Where Club Future Nostalgia, the latest iteration of Dua Lipa’s recent disco-inspired showpiece, fits on this spectrum is up for debate. Conceived in collaboration with The Blessed Madonna, the album is less of a synthesis of their individual styles and more of a multi-genre pastiche. Harkening back to a golden age of remixes by Lipa’s female pop forebears, Club Future Nostalgia inadvertently draws attention to its lack of depth and innovation in this regard.

Whereas tracks such as “Pretty Please” and “Hallucinate”, co-remixed by Masters of Work and Mr Fingers, expertly synthesise the elements of '90s house with Lipa’s own brand of contemporary dance-pop, songs such as the “Levitating” and “Physical” remix – featuring Madonna, Missy Elliott, and Gwen Stefani – fail to truly live up to their original versions, despite the superficial promises of their superstar cast members.

Another track of note, “Kiss and Make Up”, a collaboration with South Korean girl-group BLACKPINK, is a multi-lingual, slow and sleek funk groove.
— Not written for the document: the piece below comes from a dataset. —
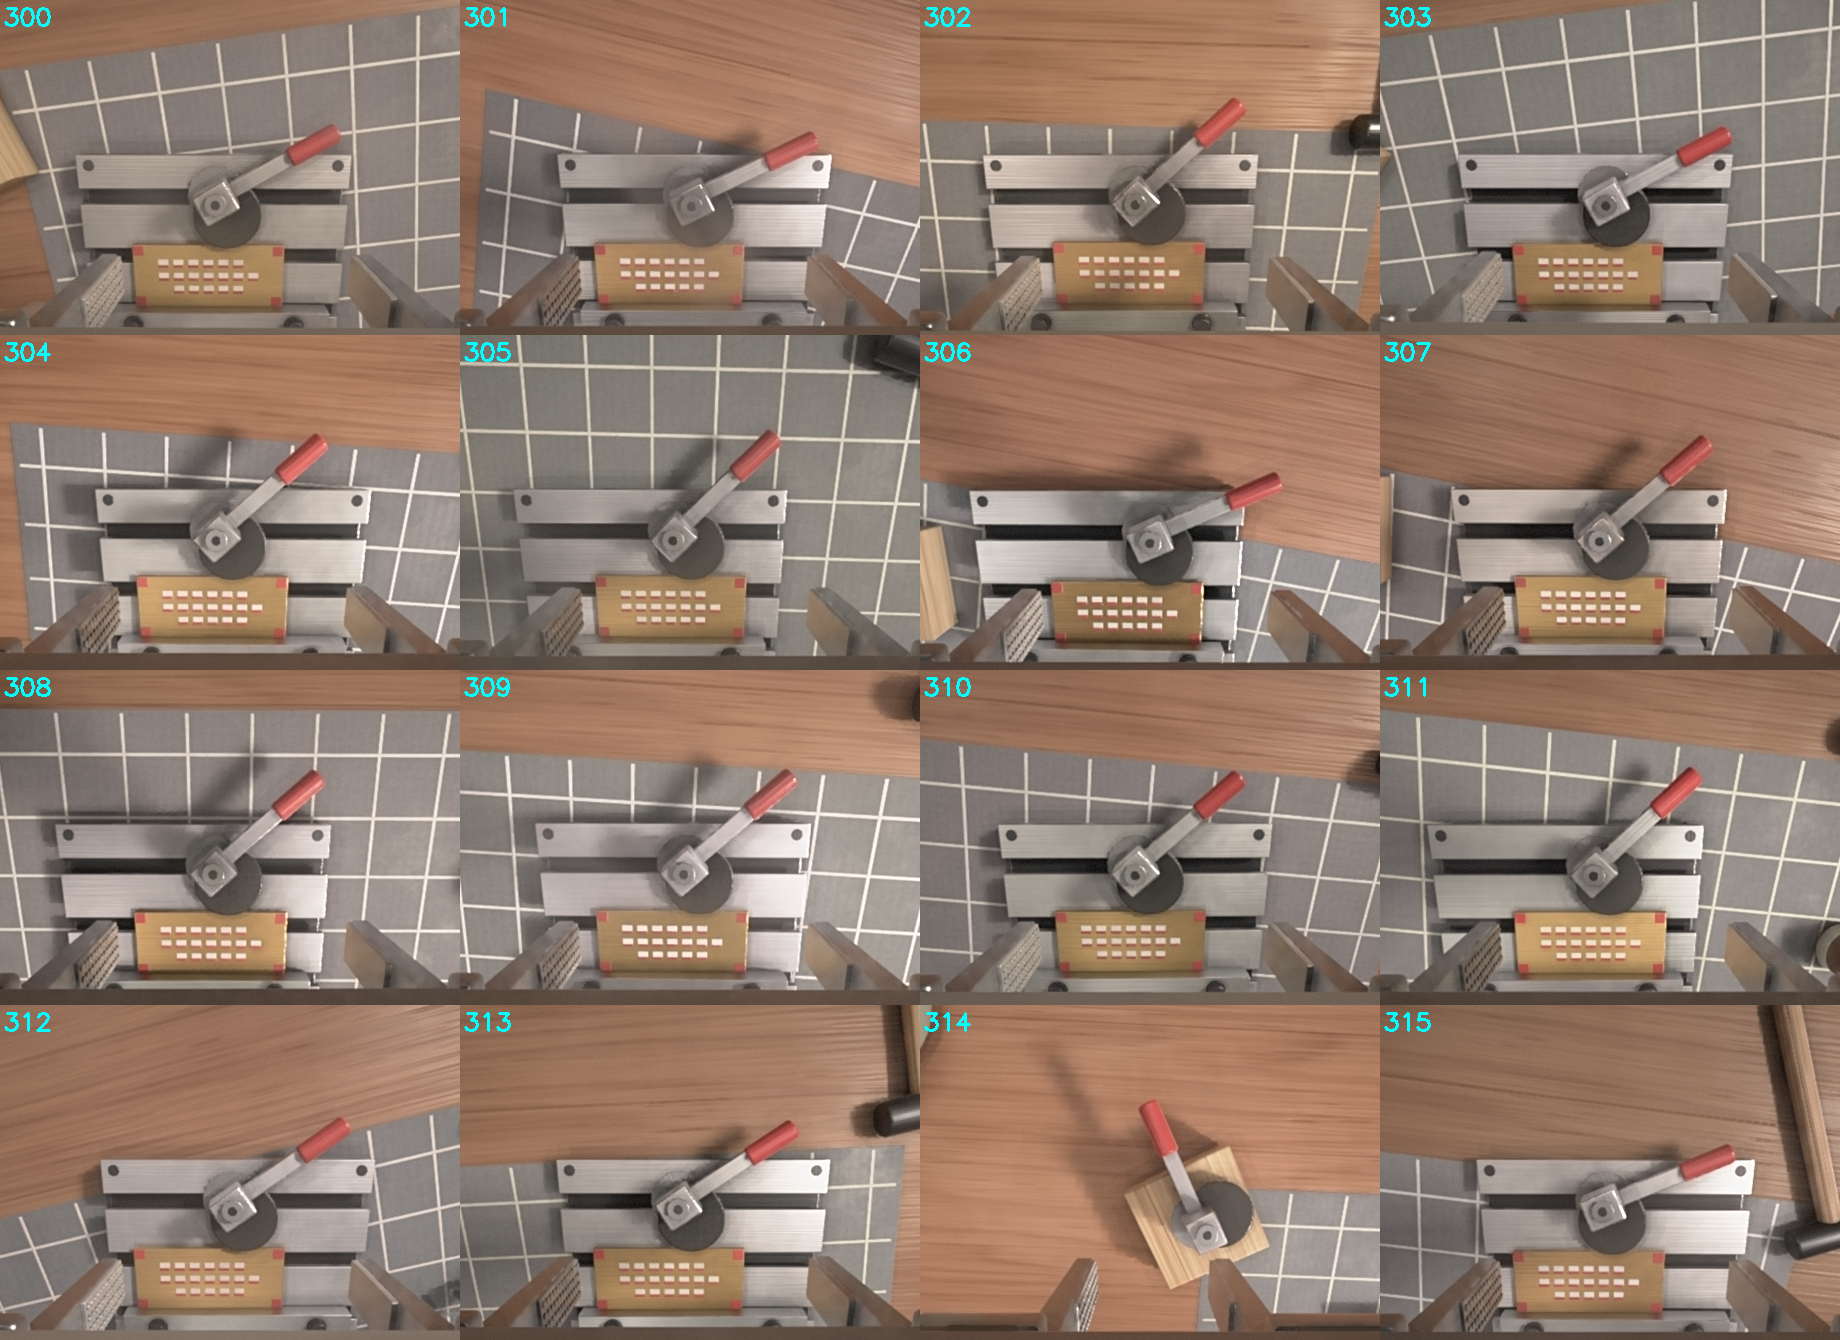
It sees Lipa, whether knowingly or not, pay due homage to the ultimately urban roots of remix culture. This is perhaps a microcosm of the album’s intent as a whole – a project through which Lipa can redefine the current state of popular remix culture by drawing on its past sounds. But moments like this on Club Future Nostalgia are few and far between each other – an album which, despite its ambitions, can’t get around its failure to live up to its parent album.